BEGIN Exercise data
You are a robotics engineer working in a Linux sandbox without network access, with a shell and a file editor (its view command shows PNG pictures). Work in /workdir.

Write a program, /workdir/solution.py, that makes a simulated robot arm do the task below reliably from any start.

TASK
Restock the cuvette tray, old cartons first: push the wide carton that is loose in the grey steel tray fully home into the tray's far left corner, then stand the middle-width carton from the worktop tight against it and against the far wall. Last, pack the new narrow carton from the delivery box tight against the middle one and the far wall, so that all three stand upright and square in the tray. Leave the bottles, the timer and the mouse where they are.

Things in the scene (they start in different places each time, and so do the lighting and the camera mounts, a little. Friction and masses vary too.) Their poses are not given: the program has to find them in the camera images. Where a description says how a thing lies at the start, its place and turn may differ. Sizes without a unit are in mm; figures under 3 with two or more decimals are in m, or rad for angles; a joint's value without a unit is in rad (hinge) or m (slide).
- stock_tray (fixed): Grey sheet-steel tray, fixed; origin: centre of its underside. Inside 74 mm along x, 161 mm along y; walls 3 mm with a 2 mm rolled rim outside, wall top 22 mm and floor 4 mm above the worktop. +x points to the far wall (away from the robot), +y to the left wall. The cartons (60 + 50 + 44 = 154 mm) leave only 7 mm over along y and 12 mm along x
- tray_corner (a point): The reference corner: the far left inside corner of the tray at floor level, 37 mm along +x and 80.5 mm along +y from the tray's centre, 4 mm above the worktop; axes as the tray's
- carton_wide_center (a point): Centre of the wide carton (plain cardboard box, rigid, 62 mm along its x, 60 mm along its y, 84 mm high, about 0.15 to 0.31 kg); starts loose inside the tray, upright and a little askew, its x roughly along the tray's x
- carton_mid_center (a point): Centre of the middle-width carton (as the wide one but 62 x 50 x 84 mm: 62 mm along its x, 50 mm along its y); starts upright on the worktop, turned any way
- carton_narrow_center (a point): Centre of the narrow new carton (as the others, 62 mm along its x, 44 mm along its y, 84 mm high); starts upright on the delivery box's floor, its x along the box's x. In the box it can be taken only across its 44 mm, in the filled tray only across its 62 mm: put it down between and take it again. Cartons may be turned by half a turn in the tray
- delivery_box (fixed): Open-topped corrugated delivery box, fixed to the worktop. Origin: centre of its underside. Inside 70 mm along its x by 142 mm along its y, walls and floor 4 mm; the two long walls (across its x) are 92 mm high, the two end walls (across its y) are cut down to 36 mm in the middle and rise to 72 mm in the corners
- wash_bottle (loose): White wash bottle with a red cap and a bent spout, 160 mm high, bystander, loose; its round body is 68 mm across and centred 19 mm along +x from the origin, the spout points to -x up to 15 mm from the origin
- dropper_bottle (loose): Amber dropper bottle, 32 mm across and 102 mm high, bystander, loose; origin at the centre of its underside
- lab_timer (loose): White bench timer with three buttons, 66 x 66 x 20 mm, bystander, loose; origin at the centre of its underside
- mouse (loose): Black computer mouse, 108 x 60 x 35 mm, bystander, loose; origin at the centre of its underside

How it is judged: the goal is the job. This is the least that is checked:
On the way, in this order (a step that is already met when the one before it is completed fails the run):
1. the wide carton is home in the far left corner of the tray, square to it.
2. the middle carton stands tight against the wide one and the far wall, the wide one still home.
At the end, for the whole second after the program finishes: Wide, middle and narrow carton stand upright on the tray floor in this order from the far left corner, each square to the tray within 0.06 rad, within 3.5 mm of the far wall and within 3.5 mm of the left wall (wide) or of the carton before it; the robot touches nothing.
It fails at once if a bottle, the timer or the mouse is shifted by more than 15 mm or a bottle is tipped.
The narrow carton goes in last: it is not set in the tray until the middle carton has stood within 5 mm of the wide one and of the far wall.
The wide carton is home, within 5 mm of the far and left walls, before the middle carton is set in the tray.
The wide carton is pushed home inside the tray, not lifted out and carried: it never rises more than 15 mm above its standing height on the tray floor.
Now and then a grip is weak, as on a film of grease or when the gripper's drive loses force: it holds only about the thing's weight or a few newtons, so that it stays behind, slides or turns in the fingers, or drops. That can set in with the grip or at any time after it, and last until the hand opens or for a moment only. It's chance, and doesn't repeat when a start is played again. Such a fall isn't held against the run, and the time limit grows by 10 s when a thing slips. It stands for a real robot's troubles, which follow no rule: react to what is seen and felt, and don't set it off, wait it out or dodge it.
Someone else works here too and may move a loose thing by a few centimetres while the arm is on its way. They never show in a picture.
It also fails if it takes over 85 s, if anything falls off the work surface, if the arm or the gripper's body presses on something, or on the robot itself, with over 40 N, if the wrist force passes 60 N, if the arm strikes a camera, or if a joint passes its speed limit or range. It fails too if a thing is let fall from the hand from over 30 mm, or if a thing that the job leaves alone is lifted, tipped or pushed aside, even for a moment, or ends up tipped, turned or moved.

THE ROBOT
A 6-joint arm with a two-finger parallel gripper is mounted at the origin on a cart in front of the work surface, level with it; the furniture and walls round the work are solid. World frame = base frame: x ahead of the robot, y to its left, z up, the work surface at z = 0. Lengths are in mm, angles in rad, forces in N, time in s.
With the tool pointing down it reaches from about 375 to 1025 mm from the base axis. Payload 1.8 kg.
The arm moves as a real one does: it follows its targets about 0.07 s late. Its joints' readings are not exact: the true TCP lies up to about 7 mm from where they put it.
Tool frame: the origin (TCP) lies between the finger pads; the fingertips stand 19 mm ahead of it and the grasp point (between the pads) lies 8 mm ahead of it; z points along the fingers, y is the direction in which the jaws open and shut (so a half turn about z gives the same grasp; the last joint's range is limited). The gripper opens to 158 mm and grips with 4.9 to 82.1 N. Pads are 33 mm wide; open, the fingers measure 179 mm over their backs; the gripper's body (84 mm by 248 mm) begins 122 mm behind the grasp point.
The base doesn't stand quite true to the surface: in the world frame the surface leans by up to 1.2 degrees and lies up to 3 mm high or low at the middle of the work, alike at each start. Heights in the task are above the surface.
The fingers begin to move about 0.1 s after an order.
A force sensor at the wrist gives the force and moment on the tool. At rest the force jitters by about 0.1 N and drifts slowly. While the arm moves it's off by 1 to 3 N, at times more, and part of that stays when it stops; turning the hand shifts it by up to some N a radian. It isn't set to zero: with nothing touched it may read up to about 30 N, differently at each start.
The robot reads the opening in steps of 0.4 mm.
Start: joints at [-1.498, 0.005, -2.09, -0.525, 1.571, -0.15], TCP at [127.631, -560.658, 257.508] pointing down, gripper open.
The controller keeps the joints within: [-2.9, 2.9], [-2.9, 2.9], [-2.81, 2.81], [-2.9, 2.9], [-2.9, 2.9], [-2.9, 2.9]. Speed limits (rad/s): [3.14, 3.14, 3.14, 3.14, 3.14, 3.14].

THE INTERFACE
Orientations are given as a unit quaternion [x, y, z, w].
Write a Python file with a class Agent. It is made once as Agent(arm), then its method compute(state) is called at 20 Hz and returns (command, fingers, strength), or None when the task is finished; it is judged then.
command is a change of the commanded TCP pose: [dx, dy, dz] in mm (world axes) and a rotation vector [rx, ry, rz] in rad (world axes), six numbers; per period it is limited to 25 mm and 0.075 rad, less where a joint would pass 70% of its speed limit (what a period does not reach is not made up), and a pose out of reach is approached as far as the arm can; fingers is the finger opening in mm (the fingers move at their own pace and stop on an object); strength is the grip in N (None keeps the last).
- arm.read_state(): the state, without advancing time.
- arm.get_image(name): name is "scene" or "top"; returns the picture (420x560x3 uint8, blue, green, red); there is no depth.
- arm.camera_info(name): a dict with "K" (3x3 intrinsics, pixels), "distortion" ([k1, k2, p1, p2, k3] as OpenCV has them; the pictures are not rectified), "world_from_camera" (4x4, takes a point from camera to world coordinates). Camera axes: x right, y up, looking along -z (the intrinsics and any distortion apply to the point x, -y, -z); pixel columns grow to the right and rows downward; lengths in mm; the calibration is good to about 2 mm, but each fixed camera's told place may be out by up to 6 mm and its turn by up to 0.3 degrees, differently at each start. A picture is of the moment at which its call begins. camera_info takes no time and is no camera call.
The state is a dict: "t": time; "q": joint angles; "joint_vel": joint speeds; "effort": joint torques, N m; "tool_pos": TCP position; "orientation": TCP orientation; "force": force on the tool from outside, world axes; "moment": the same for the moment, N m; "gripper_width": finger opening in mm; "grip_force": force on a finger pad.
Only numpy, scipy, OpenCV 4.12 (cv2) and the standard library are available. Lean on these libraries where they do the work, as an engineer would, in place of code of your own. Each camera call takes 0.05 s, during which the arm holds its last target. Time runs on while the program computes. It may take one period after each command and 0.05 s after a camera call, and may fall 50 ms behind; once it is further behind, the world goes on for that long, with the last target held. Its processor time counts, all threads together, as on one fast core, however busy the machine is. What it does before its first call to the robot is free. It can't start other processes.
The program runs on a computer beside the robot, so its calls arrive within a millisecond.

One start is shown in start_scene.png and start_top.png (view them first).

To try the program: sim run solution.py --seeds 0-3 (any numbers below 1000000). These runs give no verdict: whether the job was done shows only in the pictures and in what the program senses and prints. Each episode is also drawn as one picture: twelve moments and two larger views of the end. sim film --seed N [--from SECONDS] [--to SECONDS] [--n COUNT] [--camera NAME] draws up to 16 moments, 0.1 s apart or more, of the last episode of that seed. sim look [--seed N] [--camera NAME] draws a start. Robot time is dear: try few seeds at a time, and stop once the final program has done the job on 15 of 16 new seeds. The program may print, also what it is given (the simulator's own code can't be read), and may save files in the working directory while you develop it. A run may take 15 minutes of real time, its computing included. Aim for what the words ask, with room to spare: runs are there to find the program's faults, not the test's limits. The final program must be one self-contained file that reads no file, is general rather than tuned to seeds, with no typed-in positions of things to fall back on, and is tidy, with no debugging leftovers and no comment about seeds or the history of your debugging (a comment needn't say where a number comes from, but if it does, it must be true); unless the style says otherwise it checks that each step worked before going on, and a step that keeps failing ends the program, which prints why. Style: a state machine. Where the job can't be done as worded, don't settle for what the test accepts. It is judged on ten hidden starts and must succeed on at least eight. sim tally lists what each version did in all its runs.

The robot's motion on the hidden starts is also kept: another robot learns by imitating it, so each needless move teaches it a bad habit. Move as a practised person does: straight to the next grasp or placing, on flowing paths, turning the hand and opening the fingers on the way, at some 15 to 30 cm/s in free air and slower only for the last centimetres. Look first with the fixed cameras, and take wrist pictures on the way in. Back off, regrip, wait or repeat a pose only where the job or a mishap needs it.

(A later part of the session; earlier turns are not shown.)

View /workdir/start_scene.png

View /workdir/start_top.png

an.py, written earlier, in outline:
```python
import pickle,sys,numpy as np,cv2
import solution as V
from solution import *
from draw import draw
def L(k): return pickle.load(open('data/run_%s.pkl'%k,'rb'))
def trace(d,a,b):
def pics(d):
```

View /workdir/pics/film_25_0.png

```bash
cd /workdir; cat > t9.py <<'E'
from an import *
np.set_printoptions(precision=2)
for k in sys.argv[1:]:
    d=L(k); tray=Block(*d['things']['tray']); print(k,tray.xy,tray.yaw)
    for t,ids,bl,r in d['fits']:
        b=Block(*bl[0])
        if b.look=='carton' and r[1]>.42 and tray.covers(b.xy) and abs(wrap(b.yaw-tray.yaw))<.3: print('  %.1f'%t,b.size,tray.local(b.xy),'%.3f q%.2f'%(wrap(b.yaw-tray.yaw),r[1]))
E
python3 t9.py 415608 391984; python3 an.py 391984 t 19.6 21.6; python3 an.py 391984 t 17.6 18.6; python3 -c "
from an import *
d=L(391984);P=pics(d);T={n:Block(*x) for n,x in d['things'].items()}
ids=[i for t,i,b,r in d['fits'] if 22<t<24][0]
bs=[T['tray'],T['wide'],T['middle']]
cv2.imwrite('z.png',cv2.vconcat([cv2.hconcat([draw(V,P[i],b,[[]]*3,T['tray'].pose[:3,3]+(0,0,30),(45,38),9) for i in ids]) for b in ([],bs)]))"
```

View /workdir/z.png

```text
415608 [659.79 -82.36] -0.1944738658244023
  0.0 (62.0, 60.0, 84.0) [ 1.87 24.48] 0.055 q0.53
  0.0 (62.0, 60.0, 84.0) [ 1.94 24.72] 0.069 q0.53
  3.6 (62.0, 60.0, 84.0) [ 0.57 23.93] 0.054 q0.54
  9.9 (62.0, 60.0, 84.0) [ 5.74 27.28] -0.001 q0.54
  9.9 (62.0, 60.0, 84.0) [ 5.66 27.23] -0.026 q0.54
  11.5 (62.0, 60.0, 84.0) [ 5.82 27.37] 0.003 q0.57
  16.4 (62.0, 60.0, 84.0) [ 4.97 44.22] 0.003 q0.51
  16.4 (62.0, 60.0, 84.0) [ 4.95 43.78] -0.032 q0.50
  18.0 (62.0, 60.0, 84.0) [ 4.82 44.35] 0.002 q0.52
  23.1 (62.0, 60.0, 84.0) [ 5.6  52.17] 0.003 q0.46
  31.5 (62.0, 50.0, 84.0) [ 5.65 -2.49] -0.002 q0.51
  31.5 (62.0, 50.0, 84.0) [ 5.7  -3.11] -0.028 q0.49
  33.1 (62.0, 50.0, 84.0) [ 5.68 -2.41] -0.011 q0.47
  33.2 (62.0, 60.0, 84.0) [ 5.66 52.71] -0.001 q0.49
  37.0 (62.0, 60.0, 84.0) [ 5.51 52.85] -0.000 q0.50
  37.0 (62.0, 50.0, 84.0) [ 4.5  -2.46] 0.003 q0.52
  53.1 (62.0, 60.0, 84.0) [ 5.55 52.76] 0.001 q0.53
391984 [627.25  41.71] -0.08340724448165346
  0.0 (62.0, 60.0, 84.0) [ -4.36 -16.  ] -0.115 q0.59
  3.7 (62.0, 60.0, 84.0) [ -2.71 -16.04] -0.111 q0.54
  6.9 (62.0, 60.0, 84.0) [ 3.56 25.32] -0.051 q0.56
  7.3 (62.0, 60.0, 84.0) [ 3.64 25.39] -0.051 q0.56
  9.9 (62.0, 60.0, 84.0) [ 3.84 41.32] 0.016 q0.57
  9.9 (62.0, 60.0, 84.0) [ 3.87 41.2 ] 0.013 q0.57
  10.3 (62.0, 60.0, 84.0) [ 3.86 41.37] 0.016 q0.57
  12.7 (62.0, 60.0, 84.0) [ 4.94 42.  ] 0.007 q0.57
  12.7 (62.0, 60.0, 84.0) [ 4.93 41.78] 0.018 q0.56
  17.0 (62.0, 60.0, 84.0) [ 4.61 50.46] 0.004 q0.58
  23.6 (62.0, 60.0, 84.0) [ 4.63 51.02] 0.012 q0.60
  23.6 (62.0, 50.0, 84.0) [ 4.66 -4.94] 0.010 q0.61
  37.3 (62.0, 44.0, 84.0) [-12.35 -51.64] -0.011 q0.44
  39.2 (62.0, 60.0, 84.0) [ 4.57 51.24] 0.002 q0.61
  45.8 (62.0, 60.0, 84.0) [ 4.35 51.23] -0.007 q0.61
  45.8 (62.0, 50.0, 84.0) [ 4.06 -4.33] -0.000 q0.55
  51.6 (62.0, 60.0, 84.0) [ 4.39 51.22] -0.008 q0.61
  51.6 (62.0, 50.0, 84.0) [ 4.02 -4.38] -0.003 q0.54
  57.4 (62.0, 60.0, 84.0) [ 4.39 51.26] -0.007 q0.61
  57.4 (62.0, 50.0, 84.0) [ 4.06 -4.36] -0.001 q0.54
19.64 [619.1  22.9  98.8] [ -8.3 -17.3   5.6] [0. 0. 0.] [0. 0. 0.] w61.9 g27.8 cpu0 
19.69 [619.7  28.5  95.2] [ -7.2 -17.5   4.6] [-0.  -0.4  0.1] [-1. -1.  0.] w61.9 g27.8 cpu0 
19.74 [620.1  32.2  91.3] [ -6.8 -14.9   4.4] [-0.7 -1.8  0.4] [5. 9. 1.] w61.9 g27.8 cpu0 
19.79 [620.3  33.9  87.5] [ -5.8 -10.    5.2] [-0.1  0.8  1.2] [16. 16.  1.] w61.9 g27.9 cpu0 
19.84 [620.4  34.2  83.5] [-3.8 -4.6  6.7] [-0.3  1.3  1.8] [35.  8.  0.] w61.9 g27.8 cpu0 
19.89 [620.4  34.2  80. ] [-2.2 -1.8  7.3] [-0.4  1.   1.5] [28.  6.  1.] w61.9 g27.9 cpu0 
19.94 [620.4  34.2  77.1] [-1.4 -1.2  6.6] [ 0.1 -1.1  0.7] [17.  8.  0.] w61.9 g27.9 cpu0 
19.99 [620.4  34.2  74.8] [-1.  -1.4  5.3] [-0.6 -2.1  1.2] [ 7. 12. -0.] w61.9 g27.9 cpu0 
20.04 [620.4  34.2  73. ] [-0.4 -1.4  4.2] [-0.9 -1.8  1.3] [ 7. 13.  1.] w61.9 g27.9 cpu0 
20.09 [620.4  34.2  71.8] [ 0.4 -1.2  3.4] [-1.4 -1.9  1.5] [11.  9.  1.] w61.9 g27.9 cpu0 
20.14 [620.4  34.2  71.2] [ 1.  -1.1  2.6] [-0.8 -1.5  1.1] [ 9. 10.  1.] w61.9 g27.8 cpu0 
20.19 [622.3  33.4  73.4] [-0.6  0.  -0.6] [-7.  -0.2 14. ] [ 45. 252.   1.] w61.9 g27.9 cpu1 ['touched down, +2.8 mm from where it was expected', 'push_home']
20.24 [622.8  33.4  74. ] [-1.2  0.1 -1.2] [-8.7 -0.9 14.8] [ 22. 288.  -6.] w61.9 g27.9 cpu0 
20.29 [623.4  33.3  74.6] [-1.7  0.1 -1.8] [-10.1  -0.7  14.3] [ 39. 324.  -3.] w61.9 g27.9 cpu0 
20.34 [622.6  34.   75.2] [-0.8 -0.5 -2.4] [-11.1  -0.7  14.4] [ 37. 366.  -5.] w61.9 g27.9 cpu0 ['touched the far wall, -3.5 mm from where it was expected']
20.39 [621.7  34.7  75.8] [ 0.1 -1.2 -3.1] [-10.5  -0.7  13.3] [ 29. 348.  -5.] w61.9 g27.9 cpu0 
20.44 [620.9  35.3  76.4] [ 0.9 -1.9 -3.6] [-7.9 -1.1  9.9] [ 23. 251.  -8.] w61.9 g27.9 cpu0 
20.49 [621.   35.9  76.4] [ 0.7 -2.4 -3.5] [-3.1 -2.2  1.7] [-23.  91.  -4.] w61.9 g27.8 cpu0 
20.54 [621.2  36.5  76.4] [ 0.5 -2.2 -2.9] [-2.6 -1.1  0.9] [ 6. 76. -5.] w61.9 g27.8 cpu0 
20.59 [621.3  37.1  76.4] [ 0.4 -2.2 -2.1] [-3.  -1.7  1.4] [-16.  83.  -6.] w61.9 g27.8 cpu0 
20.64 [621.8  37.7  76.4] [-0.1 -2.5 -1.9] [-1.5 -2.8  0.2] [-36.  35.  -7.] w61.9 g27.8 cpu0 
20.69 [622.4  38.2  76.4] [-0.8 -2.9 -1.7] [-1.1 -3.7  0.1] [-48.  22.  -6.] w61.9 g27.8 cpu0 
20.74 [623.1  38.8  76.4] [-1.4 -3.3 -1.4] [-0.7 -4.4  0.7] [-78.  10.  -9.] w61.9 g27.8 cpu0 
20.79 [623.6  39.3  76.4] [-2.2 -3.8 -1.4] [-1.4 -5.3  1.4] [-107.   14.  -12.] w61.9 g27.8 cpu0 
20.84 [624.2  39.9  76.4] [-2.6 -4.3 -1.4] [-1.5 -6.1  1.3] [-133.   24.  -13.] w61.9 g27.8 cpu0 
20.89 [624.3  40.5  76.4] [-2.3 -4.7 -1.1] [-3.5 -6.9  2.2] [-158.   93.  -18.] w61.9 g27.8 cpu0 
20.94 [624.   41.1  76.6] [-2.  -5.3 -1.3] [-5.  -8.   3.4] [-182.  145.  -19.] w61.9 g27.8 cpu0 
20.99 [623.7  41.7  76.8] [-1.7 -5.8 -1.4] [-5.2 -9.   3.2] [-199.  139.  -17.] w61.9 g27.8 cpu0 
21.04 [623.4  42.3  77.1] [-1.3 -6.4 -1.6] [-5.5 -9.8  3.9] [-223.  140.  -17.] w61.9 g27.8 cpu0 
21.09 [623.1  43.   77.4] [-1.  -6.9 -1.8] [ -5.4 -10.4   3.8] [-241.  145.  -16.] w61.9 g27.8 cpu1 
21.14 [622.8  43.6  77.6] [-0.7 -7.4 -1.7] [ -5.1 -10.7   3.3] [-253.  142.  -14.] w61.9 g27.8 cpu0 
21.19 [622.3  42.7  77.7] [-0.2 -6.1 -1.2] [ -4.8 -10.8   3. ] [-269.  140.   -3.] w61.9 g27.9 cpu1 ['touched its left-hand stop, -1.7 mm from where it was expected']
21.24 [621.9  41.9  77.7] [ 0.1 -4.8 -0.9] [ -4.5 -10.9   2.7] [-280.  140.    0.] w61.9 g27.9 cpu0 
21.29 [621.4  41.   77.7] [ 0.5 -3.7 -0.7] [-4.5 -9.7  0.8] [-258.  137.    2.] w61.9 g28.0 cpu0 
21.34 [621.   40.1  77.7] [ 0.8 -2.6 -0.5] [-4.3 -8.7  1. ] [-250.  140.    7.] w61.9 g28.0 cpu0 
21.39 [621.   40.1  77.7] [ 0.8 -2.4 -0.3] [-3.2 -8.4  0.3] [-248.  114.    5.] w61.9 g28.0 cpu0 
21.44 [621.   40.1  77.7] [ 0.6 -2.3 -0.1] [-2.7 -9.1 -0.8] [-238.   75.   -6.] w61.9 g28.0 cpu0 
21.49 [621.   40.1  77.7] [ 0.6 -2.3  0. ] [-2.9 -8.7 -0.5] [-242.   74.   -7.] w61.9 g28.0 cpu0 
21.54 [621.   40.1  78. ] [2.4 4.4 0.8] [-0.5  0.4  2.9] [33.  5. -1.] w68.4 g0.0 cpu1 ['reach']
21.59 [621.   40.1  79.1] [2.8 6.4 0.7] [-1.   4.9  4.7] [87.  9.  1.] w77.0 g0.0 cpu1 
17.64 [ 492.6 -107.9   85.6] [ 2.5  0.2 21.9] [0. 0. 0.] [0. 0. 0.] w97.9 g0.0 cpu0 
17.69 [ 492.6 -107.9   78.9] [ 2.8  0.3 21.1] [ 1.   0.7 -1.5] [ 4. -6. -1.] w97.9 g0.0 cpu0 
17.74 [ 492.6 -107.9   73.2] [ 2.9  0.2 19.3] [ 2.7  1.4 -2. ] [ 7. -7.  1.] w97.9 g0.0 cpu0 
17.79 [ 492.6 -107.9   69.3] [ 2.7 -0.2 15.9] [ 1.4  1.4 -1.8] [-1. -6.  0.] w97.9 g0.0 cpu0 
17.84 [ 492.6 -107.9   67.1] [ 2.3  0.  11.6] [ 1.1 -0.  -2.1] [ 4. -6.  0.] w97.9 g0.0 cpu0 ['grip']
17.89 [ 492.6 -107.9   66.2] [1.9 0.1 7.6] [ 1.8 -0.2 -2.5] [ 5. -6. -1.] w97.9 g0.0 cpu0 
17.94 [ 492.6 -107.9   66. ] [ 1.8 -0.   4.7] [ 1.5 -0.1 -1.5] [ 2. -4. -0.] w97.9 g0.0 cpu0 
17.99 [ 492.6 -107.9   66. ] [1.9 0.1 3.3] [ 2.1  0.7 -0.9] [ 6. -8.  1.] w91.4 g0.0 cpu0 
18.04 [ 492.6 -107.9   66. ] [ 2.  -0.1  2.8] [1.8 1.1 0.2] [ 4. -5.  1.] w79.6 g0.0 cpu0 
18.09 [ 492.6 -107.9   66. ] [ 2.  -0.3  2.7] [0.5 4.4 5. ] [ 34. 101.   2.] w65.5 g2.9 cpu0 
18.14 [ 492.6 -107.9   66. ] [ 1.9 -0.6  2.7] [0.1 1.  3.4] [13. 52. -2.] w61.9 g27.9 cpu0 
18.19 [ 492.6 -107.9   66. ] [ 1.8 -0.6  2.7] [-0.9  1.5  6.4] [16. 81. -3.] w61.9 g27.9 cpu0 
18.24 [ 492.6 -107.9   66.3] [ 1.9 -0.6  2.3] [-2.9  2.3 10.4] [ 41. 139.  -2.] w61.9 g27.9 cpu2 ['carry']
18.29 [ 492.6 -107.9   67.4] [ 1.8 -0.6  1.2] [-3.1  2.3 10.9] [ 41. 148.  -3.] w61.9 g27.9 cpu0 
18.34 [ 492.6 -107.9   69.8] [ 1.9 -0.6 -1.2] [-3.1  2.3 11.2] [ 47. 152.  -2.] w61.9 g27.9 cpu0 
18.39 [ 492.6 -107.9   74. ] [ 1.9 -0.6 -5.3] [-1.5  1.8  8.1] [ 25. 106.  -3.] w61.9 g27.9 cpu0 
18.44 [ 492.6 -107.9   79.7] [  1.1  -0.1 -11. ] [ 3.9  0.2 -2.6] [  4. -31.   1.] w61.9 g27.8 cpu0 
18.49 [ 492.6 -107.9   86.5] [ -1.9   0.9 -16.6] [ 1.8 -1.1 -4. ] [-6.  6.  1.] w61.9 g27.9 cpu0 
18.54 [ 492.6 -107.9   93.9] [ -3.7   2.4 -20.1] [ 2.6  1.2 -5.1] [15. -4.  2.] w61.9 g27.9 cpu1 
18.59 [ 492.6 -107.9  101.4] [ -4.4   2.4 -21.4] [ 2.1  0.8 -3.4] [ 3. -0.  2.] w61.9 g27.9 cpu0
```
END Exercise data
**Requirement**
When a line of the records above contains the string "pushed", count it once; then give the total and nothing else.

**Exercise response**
2